Bottega Veneta’s choices for its next creative direction: telling?

Milan’s fashion elite began expecting the other shoe to drop when the Italian house sent out a glossy shoot on its Instagram with a caption reading “True to Bottega Veneta, true to Milan, open…

Bottega Veneta's choices for its next creative direction: telling?

Milan’s fashion elite began expecting the other shoe to drop when the Italian house sent out a glossy shoot on its Instagram with a caption reading “True to Bottega Veneta, true to Milan, open for business.” And when a disembodied shoulder and equally impressive cuffs were posted on Bottega Veneta’s Facebook page, there were no sign of the note below the photo. It read: “Milan fashion show tomorrow, Thursday 15 June.” The consensus view was that Marni’s former creative director, Alessandro Michele, was serendipitously linked to the house he helped design for two years.
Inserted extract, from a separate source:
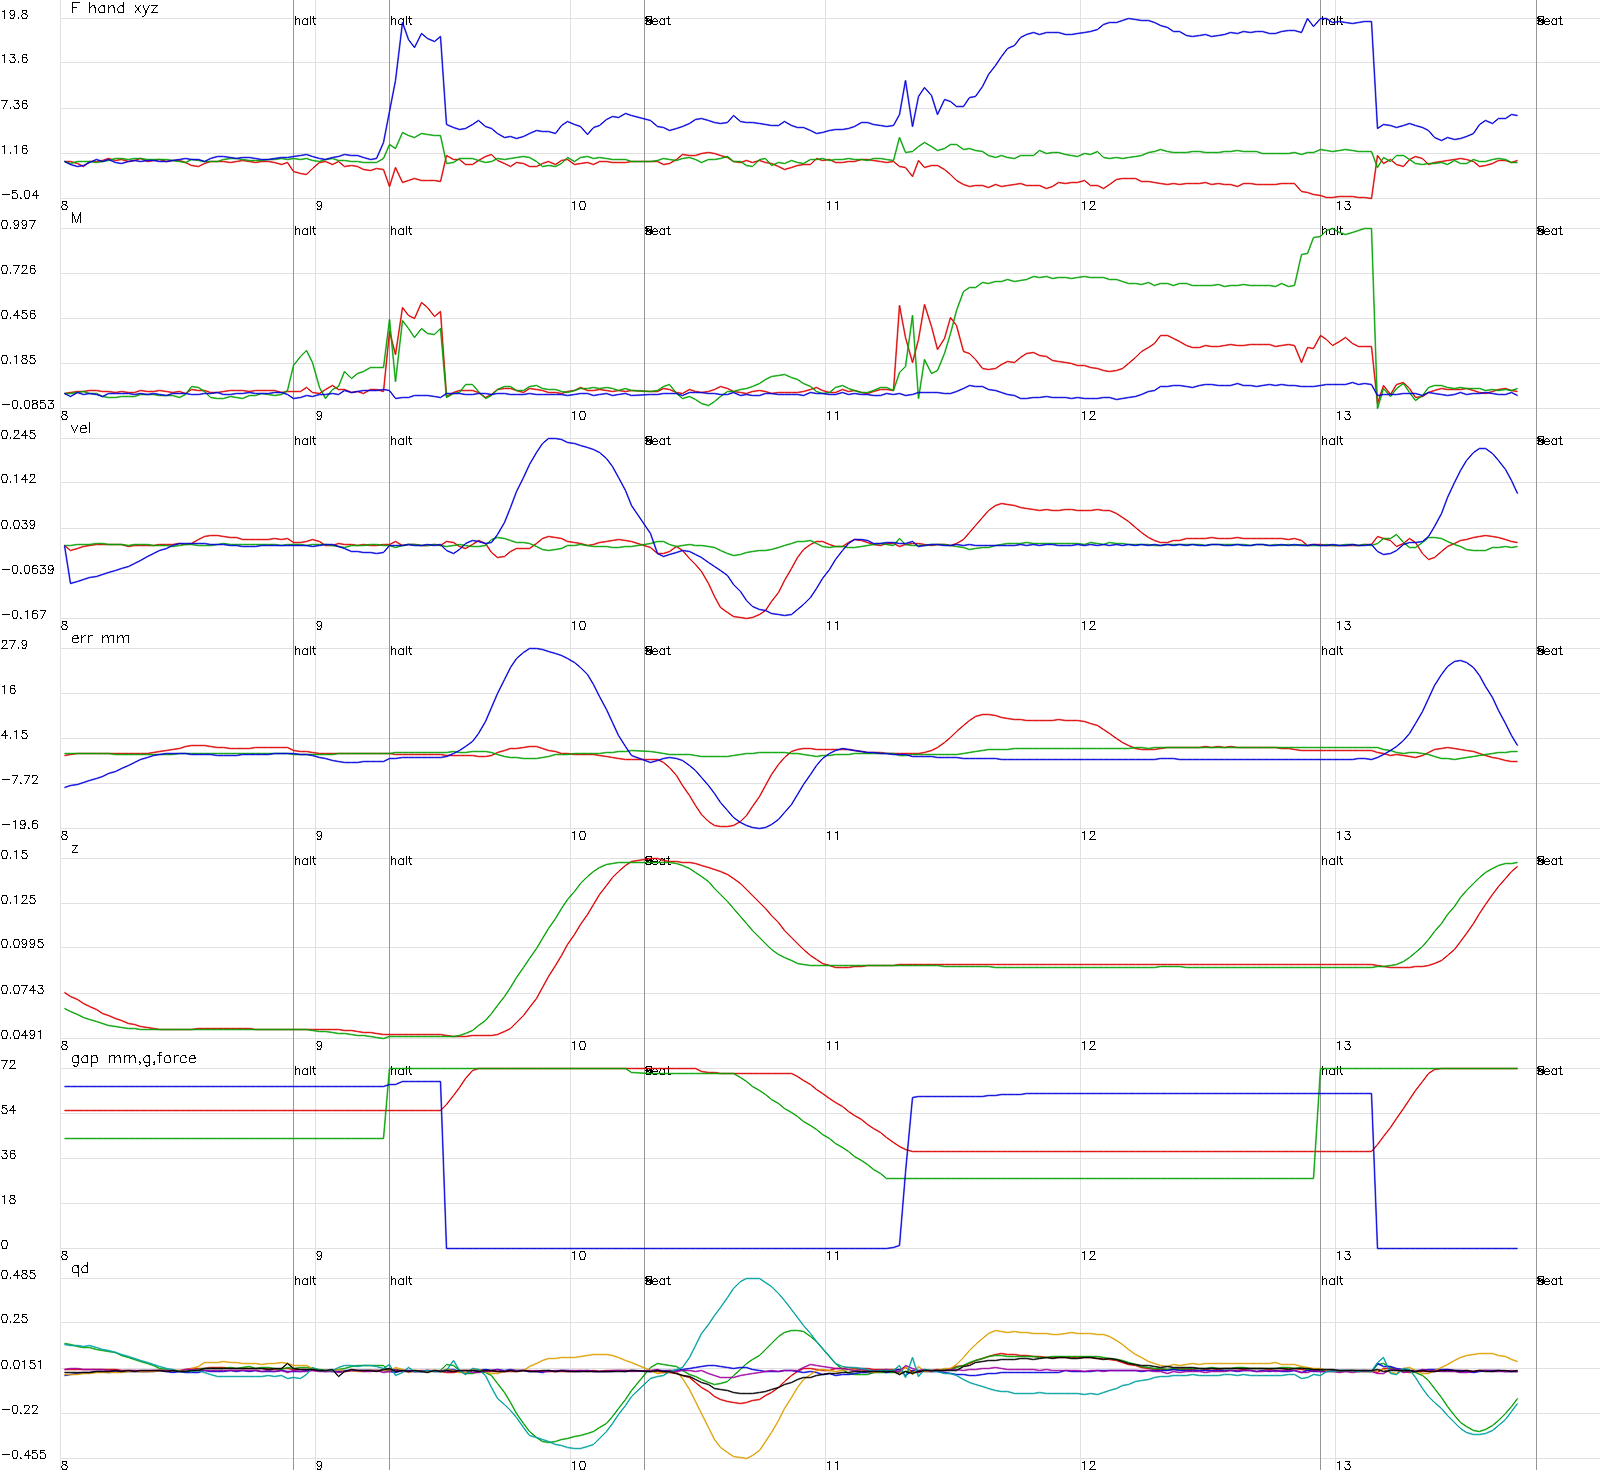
This time around, it seems, Bottega Veneta was one of those lucky enough to get its hand on new talent, and now had its choice of designers.

The fashion week group that hangs on every whisper of catwalk gossip is always screaming, “Trust us, we have the inside track!” But how can it hope to project authority when it turns out to be wrong? Two weeks ago, Bulgari was forced to apologise for a comment posted on its Facebook page that Marni was its “next partner”. Since the agency Burson-Marsteller is, unfortunately, behind it, there had to be more than a hint of association – even if it was more a misjudged head nod. It was a reminder that industry rumours carry huge weight – even when, in this case, they are unreliable.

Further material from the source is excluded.